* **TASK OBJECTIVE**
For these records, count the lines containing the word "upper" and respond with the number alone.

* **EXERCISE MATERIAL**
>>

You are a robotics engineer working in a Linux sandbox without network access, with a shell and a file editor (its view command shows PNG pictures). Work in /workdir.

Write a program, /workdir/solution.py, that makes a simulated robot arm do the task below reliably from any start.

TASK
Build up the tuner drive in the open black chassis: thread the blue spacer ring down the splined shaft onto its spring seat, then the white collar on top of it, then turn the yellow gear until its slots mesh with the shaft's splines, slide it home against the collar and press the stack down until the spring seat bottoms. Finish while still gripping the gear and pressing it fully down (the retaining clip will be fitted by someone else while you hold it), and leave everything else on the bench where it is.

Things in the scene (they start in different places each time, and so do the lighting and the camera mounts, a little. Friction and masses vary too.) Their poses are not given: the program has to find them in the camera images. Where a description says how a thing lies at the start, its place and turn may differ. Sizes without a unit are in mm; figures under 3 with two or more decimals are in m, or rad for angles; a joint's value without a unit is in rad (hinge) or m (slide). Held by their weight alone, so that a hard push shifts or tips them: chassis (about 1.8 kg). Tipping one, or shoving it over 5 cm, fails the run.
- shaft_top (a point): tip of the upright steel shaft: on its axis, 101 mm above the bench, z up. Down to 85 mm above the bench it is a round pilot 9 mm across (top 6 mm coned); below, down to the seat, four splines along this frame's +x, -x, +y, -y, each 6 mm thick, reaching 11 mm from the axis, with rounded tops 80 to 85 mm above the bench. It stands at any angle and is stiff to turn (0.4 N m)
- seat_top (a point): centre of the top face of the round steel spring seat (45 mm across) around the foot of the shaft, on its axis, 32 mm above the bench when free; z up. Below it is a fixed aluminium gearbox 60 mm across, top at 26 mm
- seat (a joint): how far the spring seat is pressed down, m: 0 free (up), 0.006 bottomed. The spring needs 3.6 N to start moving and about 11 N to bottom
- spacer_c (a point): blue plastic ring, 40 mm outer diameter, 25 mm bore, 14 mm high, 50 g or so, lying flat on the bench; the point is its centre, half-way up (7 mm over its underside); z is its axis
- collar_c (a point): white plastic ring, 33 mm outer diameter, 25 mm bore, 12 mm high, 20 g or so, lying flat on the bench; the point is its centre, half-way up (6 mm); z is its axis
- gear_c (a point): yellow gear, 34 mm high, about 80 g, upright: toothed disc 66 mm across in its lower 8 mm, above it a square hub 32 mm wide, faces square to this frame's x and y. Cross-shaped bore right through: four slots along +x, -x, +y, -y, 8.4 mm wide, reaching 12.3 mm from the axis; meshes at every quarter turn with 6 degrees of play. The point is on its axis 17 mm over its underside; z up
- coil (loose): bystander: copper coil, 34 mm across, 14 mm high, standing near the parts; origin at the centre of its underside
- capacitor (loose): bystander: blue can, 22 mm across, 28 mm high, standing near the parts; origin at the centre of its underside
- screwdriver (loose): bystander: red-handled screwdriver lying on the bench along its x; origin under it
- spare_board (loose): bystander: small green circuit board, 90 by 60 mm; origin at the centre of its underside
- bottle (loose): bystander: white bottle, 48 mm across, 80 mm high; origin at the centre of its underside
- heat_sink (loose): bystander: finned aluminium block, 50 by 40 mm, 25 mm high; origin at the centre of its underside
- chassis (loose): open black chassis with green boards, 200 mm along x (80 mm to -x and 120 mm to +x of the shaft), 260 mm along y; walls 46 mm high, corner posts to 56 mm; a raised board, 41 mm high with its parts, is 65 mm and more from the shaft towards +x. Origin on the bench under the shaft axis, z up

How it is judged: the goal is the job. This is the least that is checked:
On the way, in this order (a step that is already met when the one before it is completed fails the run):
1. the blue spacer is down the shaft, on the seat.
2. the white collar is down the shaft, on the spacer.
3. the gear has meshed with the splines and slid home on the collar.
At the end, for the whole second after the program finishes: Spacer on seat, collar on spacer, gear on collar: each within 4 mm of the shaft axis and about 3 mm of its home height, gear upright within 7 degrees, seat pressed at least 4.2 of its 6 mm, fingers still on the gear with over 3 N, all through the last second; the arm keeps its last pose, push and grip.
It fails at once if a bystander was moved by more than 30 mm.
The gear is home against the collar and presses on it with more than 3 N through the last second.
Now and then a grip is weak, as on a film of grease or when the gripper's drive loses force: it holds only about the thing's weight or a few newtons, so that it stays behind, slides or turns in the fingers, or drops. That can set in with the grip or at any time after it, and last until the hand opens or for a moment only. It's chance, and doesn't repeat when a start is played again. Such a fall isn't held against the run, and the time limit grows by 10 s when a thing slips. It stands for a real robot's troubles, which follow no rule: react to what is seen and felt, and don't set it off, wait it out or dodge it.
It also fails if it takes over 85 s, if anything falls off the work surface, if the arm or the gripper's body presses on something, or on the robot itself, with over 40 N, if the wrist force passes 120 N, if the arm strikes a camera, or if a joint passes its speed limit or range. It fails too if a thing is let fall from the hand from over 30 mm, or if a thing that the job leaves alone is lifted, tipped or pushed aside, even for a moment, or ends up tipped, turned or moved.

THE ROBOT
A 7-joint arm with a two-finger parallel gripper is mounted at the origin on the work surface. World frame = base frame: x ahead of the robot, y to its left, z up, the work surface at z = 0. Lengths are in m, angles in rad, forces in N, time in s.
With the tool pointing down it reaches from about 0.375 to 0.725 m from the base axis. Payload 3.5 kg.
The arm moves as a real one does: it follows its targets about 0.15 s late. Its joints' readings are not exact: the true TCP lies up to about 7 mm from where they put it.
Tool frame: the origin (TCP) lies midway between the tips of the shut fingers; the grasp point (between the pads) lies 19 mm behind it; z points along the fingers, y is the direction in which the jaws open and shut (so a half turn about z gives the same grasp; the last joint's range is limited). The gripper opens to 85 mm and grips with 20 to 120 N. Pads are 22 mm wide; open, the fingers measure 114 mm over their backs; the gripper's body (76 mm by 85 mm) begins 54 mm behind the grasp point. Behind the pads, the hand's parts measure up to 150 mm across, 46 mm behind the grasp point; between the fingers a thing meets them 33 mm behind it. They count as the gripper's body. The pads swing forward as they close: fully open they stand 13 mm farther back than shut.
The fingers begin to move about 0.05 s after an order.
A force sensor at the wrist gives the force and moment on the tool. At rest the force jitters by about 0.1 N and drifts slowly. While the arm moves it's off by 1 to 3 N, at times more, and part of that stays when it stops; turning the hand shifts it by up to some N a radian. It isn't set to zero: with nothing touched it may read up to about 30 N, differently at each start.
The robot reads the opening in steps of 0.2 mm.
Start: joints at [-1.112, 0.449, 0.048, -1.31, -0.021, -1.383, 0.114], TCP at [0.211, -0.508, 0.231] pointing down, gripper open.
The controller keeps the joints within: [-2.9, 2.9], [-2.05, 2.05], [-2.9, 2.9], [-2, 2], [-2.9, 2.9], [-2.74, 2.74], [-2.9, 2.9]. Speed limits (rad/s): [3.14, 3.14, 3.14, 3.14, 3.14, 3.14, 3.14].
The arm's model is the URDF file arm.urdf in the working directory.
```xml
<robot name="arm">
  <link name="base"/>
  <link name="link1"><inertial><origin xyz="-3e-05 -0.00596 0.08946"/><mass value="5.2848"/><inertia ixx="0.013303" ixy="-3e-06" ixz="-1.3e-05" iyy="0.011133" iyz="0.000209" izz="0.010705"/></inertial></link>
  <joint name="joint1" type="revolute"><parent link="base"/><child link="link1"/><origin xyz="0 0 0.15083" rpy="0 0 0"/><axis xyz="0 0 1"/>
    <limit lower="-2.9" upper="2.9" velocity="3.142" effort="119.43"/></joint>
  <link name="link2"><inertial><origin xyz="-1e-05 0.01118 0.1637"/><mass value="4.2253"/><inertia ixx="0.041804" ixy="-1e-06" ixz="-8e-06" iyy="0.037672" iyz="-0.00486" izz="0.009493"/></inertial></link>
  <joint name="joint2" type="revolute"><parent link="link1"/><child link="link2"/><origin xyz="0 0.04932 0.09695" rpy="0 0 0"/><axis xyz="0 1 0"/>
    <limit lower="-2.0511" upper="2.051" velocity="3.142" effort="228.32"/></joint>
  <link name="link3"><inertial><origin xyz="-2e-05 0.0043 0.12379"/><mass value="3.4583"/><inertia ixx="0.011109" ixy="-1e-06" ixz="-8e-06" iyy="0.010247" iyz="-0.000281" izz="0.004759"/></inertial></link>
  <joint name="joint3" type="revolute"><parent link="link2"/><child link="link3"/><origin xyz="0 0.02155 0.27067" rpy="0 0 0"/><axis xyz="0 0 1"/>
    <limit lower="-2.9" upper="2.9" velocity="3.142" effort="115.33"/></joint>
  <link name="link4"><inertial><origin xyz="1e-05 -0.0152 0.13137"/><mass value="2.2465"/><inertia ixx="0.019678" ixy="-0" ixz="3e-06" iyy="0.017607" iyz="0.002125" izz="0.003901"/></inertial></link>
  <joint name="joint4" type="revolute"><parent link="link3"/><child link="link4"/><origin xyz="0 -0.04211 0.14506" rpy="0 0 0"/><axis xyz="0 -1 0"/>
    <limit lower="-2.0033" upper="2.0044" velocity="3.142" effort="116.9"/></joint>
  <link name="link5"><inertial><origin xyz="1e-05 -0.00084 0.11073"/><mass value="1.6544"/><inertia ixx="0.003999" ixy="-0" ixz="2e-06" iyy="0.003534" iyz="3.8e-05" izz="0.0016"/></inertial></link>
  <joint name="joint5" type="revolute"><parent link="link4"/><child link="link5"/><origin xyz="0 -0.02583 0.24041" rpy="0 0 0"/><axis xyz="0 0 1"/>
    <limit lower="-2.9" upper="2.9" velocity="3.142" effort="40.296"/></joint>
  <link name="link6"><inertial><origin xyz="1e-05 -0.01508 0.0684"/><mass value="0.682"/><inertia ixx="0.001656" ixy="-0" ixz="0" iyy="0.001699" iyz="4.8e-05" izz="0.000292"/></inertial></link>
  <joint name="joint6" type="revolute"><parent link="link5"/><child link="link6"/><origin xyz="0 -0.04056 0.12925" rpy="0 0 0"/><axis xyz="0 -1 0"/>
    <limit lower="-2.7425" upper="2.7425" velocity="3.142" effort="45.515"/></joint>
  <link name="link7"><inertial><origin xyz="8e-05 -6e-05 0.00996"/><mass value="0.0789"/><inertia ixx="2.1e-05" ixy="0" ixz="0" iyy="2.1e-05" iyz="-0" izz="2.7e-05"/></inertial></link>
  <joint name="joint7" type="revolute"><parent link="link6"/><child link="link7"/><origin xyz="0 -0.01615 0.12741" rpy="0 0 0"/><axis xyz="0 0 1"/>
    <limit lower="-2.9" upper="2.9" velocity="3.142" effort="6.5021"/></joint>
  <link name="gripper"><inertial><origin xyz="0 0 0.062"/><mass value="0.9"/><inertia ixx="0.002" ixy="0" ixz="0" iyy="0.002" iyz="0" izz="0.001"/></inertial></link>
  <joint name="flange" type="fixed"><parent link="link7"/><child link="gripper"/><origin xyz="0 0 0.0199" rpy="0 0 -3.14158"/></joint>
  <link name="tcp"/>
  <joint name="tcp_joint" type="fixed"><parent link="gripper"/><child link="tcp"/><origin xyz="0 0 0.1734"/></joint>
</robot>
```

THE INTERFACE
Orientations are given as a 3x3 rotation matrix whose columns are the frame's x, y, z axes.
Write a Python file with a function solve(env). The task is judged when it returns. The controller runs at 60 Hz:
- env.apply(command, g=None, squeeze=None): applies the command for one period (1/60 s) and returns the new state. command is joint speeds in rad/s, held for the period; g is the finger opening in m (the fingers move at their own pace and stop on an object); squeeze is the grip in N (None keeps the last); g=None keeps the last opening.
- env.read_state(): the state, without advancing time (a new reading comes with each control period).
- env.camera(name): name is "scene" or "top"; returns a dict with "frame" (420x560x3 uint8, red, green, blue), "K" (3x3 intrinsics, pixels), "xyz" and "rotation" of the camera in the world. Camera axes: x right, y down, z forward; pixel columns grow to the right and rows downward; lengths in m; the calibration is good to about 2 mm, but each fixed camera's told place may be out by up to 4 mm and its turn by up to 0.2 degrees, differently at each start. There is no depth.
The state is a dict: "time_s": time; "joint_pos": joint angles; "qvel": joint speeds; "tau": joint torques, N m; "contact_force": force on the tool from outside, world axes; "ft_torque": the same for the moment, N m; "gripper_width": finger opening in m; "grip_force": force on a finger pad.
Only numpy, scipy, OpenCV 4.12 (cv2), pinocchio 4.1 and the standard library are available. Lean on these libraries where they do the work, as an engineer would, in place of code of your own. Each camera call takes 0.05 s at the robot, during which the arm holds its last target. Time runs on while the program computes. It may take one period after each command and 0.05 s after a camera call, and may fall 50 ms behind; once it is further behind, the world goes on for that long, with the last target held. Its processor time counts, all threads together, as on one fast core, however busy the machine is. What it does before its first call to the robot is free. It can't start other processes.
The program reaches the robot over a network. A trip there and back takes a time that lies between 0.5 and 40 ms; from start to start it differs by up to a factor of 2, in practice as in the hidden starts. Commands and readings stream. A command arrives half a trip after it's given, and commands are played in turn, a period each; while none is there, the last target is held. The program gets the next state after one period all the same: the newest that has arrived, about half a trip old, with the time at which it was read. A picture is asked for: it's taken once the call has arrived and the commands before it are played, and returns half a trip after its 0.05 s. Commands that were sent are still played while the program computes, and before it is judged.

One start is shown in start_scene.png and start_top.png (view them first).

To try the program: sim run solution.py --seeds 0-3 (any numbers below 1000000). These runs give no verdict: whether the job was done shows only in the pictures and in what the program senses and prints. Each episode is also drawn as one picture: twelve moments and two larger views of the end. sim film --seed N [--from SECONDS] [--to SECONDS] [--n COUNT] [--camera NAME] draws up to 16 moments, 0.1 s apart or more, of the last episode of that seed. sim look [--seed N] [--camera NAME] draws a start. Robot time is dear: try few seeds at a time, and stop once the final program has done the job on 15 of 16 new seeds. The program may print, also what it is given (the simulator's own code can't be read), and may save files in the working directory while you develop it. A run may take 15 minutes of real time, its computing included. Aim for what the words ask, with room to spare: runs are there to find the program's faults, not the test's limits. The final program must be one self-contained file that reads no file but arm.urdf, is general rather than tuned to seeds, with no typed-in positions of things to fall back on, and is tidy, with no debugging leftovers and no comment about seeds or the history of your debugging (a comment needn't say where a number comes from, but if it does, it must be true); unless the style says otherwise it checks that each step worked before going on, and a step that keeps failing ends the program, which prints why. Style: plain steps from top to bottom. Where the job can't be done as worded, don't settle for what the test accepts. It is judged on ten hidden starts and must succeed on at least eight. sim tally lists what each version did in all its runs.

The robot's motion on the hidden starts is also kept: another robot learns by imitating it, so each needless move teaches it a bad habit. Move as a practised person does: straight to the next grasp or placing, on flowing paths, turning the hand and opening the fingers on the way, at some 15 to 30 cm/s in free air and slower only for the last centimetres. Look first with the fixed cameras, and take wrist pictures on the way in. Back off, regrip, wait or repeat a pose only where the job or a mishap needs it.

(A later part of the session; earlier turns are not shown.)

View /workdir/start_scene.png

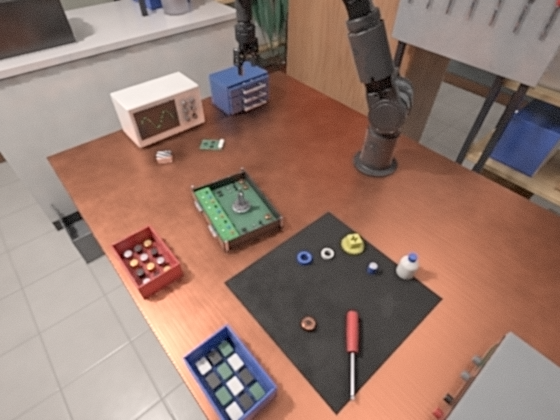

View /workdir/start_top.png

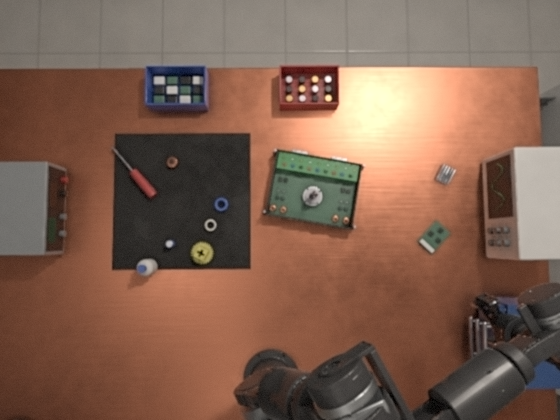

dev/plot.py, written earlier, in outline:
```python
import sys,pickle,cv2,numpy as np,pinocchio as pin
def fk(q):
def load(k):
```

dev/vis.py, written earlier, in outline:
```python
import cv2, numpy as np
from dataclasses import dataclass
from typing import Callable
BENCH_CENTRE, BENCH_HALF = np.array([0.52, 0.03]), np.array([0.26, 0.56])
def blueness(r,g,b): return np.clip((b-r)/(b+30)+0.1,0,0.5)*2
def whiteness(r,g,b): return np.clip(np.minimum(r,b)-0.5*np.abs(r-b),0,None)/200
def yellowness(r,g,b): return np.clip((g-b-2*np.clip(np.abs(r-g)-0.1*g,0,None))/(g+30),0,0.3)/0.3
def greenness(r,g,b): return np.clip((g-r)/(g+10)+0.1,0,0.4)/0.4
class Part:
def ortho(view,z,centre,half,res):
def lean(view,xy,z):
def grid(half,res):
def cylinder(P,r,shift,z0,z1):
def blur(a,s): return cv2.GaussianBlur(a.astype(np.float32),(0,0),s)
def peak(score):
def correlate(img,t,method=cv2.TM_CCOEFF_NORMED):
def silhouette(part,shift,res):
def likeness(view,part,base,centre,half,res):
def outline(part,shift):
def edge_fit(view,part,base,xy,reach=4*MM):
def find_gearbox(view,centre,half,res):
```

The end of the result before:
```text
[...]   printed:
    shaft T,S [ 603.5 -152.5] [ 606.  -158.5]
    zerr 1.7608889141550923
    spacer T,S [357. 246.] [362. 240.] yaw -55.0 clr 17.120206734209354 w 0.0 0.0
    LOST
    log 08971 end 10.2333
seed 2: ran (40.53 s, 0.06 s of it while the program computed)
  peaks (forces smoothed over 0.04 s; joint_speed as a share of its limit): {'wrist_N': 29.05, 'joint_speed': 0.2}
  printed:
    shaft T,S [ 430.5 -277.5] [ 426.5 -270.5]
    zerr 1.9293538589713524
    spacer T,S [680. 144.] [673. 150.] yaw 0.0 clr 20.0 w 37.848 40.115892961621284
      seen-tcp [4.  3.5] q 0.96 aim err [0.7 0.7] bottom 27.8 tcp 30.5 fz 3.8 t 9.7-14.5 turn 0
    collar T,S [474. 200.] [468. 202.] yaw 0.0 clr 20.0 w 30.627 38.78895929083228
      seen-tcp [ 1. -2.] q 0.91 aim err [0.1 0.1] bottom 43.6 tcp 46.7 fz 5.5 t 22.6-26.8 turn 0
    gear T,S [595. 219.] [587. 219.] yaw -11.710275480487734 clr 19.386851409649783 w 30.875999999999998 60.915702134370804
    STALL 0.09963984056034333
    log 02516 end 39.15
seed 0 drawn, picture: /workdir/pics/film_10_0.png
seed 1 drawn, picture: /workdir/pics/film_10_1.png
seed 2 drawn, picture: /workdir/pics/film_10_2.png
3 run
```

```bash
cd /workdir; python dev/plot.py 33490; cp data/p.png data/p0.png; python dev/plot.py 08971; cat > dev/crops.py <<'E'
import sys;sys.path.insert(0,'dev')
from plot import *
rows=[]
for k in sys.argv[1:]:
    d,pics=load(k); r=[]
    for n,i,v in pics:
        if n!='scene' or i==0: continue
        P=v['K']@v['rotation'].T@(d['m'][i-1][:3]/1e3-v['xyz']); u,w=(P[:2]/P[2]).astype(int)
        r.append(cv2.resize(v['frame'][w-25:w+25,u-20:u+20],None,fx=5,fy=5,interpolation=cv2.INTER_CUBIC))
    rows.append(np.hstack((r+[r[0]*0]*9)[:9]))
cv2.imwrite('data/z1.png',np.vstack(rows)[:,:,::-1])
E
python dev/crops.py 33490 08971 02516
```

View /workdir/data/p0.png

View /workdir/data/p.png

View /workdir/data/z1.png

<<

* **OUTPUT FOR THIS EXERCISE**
7